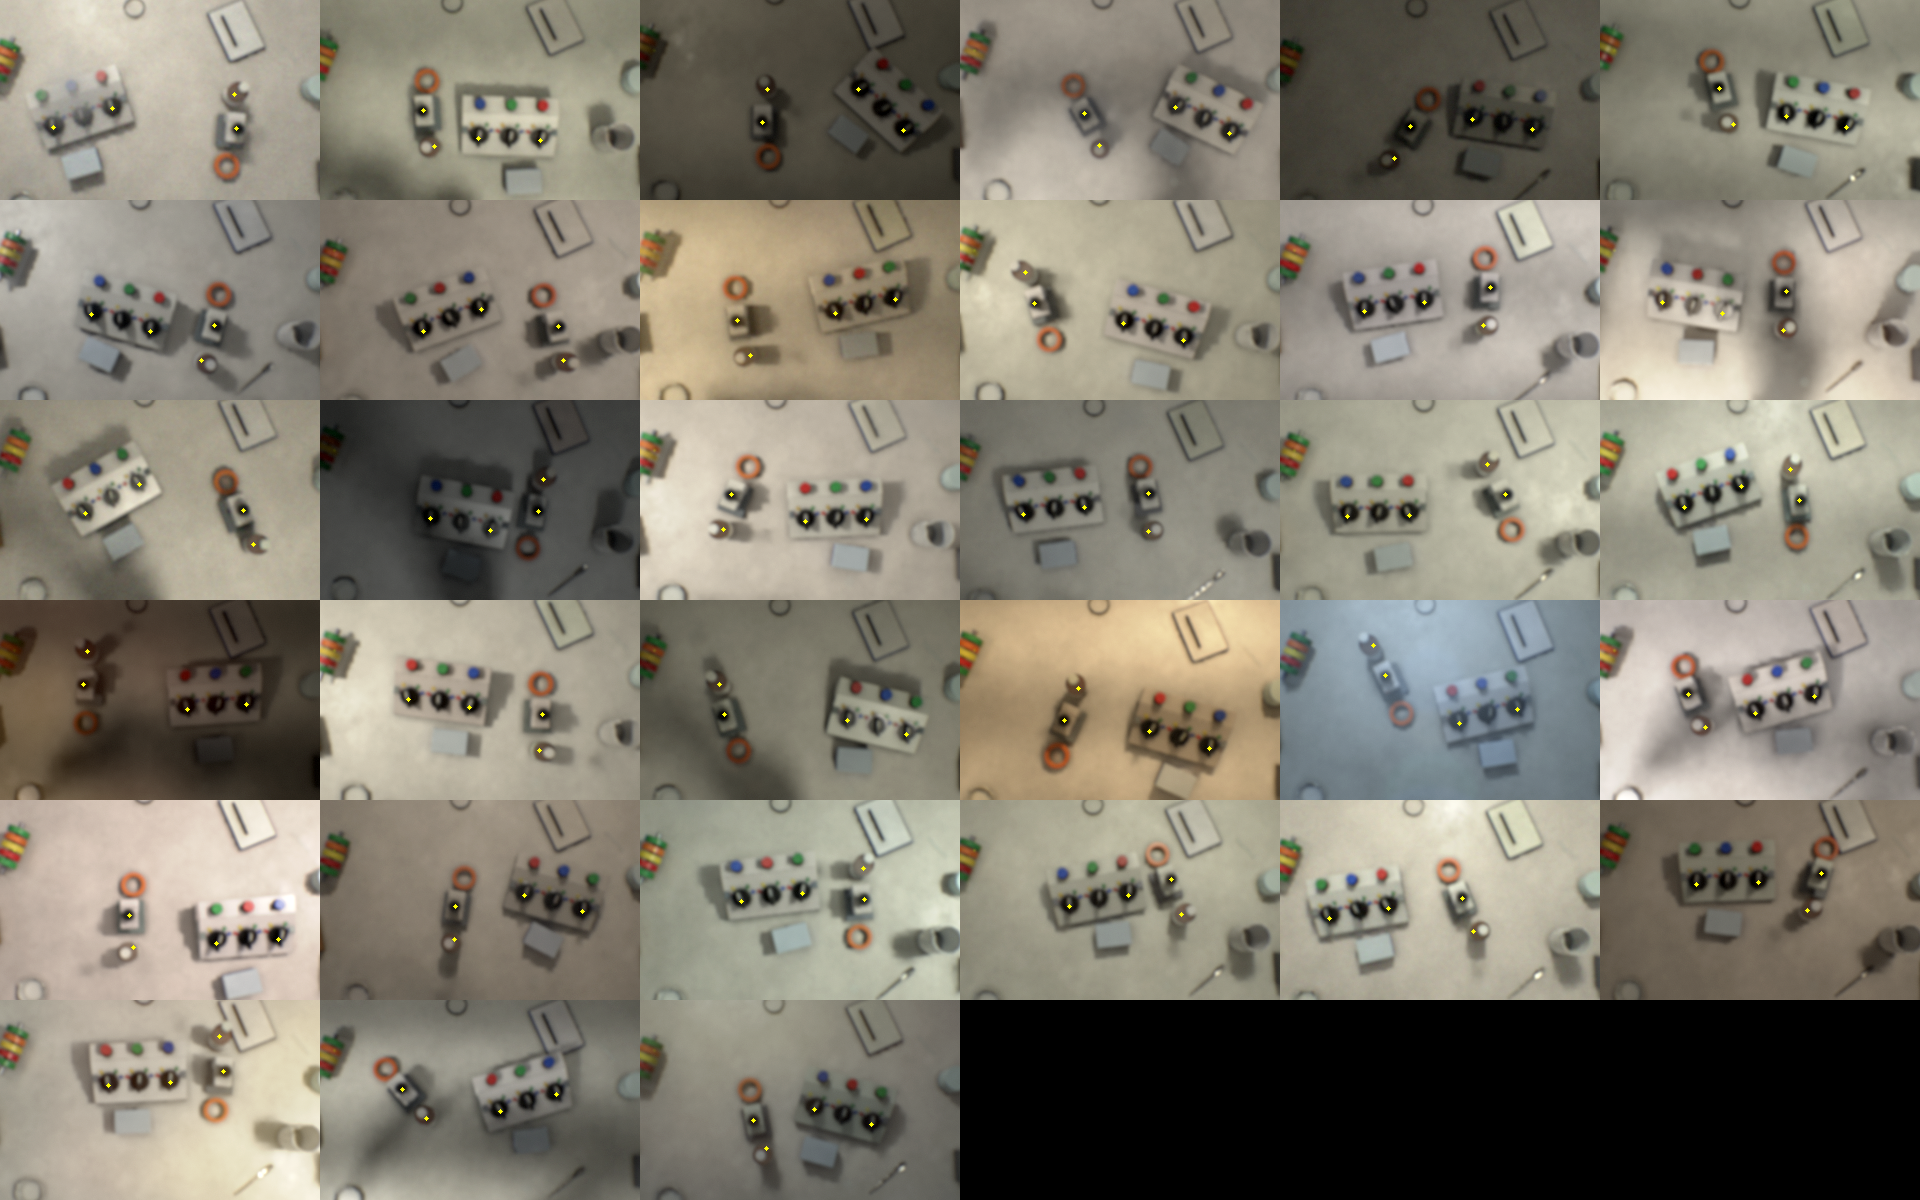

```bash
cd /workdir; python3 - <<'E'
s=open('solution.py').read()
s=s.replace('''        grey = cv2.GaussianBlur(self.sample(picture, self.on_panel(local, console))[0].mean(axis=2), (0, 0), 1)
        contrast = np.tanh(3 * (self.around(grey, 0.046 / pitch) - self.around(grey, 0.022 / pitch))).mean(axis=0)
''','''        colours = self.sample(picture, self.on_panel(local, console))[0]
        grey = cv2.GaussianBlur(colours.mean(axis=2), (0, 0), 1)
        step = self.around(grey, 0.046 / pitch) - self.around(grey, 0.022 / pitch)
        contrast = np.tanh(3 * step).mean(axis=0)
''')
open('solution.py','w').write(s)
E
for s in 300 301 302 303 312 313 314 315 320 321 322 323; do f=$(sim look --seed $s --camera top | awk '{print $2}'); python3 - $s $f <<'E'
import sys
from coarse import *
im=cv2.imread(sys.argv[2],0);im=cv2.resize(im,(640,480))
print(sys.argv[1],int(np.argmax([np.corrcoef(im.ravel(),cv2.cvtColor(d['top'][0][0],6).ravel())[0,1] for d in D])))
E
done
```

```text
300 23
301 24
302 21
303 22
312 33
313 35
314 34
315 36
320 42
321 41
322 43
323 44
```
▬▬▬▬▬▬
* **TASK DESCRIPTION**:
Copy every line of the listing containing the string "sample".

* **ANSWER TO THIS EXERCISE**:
s=s.replace('''        grey = cv2.GaussianBlur(self.sample(picture, self.on_panel(local, console))[0].mean(axis=2), (0, 0), 1)
''','''        colours = self.sample(picture, self.on_panel(local, console))[0]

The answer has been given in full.